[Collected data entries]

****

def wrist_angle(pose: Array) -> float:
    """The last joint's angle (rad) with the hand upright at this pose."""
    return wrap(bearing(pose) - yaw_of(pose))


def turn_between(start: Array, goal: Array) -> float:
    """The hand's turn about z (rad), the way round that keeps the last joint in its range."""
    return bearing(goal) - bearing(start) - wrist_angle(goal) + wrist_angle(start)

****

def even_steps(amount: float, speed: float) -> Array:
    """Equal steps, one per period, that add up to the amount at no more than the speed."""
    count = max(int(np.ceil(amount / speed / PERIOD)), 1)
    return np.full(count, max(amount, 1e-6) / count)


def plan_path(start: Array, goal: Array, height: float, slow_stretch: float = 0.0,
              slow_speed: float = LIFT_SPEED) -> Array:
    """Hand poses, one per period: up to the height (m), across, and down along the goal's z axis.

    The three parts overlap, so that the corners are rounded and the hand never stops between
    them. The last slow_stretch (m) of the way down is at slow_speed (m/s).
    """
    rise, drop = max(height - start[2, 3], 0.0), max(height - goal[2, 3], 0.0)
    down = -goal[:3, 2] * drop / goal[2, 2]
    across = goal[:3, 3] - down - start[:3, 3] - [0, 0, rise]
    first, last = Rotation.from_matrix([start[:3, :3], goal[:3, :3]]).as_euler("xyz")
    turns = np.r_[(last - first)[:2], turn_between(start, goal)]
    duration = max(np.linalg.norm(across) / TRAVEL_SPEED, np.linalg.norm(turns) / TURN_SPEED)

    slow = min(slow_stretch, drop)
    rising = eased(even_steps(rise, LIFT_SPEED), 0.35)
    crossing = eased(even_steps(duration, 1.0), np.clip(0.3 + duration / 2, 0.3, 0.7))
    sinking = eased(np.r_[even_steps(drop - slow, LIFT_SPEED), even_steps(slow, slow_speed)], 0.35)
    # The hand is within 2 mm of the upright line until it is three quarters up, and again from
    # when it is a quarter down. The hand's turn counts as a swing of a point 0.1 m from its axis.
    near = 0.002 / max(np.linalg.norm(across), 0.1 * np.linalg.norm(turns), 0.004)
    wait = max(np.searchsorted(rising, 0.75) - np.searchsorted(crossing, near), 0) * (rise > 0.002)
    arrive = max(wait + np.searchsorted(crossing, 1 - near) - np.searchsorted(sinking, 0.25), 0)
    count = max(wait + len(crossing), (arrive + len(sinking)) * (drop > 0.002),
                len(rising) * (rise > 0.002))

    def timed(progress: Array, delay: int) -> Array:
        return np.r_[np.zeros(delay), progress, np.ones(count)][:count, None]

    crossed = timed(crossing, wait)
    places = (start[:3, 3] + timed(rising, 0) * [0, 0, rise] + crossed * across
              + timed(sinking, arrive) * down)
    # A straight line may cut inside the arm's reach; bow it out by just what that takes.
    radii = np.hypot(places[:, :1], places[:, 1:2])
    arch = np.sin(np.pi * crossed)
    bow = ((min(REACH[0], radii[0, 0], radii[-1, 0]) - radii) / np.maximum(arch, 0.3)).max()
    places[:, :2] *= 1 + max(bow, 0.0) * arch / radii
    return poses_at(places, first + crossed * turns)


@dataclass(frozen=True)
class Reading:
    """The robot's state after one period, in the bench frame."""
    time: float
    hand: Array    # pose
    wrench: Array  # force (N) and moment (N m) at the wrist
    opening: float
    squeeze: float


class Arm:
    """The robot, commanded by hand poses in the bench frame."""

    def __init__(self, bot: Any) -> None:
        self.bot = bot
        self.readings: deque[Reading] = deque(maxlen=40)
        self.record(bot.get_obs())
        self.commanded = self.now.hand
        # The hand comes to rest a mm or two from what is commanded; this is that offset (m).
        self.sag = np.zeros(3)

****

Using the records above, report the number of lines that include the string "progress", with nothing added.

2